I casinò di Atlantic City risolvono le controversie fiscali con il New Jersey, lo stato risparmia milioni

Il governatore del New Jersey Chris Christie (R) afferma che gli accordi fiscali a lungo contestati sono stati finalmente raggiunti con i casinò resort di Atlantic City Bally’s, Caesars, Harrah’s e Golden Nugget. Anche le tre proprietà del miliardario Carl Icahn, il Tropicana, l’ex Trump Taj Mahal e Trump Plaza, si sono stabilite con lo stato.

I dettagli finanziari degli accordi non sono stati resi noti, ma il governatore ha affermato che un’ordinanza di $ 80 milioni che il Consiglio comunale ha introdotto il mese scorso coprirà tutti gli accordi.

Il che significa che tutte le restanti controversie fiscali con i casinò di Atlantic City sono state risolte, uno sviluppo che rimuove un pesante onere fiscale che aleggia da anni sul governo locale della località turistica.

Il New Jersey ha preso il controllo delle finanze di Atlantic City lo scorso novembre. A febbraio, il più grande dei casinò, il Borgata, ha risolto la sua controversia fiscale per 72 milioni di dollari, meno della metà dei 165 milioni di dollari che la città doveva alla proprietà della MGM.

“Gli accordi raggiunti con questi casinò sono il culmine degli sforzi proficui della mia amministrazione per affrontare una delle sfide più significative e fastidiose che ha dovuto affrontare la città”, ha dichiarato Christie. “I ricorsi sulle tasse di proprietà dei casinò non minacciano più il futuro finanziario della città”.

Niente più ricorsi

Quando la recessione ha colpito e i casinò di Atlantic City hanno visto precipitare le entrate, i proprietari hanno sostenuto che la valutazione dei loro resort era gonfiata e che le tasse sulla proprietà erano quindi troppo alte.

I tribunali in seguito hanno stabilito che i resort avevano effettivamente pagato in eccesso. La Borgata ha inviato assegni immobiliari per oltre $ 100 milioni tra il 2009 e il 2012 e $ 65 milioni tra il 2013 e il 2015.

“Fin dal primo giorno abbiamo ritenuto prioritario raggiungere accordi transattivi con i casinò favorevoli alla città”, ha detto Chiesa.

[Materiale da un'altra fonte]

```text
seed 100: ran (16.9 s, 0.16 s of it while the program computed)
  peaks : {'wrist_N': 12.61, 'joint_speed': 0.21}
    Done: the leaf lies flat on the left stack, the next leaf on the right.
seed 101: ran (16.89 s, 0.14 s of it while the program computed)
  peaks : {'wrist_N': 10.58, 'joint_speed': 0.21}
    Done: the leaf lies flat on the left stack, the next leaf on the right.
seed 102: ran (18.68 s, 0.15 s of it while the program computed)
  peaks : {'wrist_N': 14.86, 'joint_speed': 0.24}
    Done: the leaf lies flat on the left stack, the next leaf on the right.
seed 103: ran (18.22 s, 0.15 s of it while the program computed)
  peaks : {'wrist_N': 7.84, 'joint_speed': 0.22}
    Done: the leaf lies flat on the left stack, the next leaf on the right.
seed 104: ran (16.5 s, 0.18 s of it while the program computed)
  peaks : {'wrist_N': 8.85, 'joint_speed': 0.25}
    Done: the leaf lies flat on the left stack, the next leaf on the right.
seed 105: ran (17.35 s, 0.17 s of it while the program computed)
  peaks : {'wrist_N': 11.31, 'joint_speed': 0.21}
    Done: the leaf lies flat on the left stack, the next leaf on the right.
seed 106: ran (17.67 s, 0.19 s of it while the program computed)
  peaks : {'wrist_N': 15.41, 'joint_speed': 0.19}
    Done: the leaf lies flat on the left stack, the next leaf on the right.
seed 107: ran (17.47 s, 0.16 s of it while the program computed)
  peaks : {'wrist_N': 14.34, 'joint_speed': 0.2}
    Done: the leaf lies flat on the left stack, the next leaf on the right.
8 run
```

Gli operatori di gioco ora partecipano al programma di pagamento al posto delle tasse (PILOT) della città che garantisce 120 milioni di dollari all’anno alle casse locali. In cambio, i resort non possono presentare ricorsi in materia di tasse sulla proprietà.

Pronto per il decollo

Con oltre $ 100 milioni di controversie fiscali ora risolte, la città può concentrarsi sul guardare avanti anziché indietro. E secondo tutti i dati recenti, ci sono molte ragioni per essere ottimisti.

Le entrate di gioco di Atlantic City hanno registrato il suo primo aumento percentuale annuale nel 2016 (7.21%) dal 2007, con i casinò che hanno raccolto una vincita di $ 2.6 miliardi. Il gioco è ancora più forte quest’anno, poiché la vittoria è aumentata di oltre l’11% per gli operatori di gioco fino a giugno.

Forse il segno più convincente che le fortune di Atlantic City stanno cambiando è che gli investimenti sono tornati. Hard Rock sta spendendo $ 500 milioni per trasformare il Taj in un resort a tema rock ‘n’ roll, e Caesars e MGM hanno recentemente rivelato che anche loro sono pronti a mettere più soldi sul tavolo.